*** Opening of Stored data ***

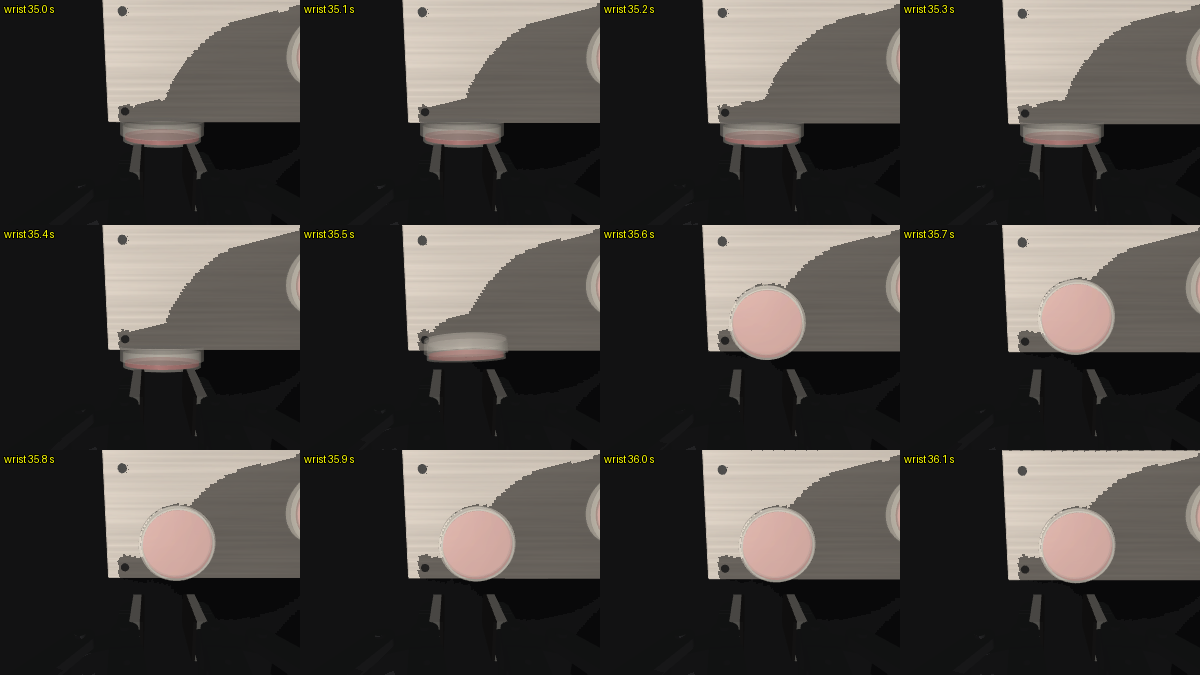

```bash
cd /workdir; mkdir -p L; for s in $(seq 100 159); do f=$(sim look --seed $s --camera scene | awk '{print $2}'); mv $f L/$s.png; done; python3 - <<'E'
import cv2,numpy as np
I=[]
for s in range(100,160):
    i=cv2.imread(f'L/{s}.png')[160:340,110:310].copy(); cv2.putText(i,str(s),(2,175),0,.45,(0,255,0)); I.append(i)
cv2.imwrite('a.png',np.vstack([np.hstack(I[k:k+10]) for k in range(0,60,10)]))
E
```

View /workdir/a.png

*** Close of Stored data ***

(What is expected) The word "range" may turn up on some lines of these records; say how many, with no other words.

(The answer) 2